Мануэль часто слышал, как рассказывают о красе королевы Фурий, Гоблинов и Гидр, так что бил он ею очарован, хотя никогда ее не видывал; потом же с помощью хитрости своей сделал он Дыру в огне и прошел к ней, а когда говорил с ней, раскрыл он ей свою душу.

Глава X

Алианора

В Пуактесме рассказывают, что сразу после ужина король Раймон послал гонцов к своей жене, проводившей Рождество с их дочерью королевой Французской Мерегреттой, просить госпожу Беатрису вернуться как можно скорее, дабы они смогли выдать Алианору за знаменитого графа Мануэля. Перечисляют также все праздничные увеселения и забавы и говорят, что дон Мануэль великолепно ладил со своей принцессой, и со стороны казалось, что для них обоих, даже для рассеянно-снисходительного юноши, взаимные ухаживания являлись самым чудесным и желанным занятием.

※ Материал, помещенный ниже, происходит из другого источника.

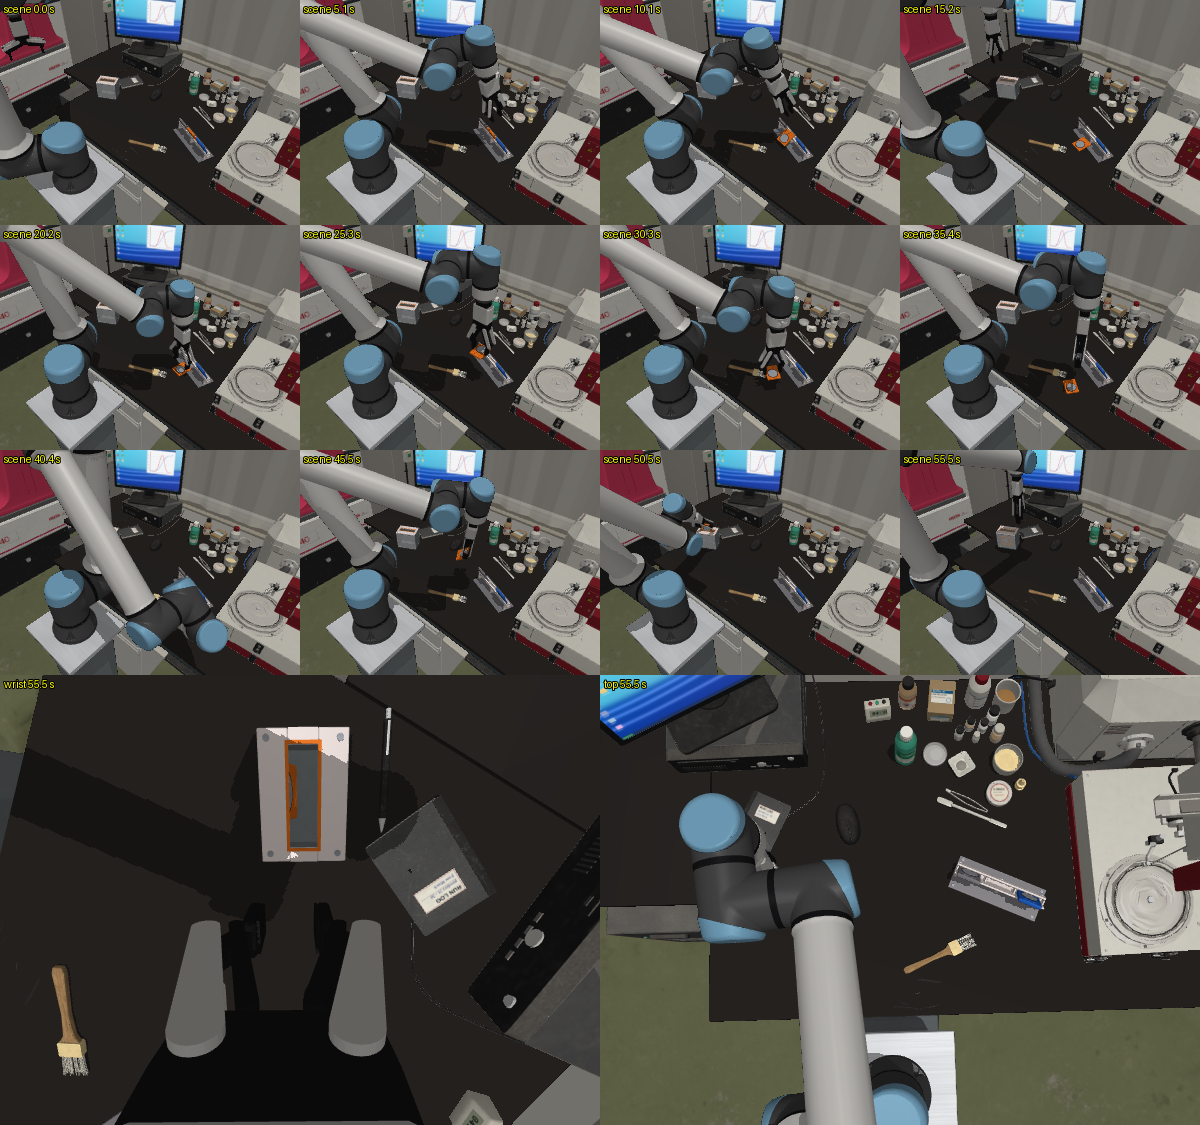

Дон Мануэль в ответ на ревнивые расспросы признавался, что, по его мнению, Алианора не так красива и умна, как Ниафер, и что это едва ли можно исправить. Во всяком случае, принцесса была миловидной рассудительной девушкой, с чем дон Мануэль легко соглашался, а магия Апсар, в которой она его наставляла, по его словам, была очень любопытна, если интересоваться подобного рода вещами.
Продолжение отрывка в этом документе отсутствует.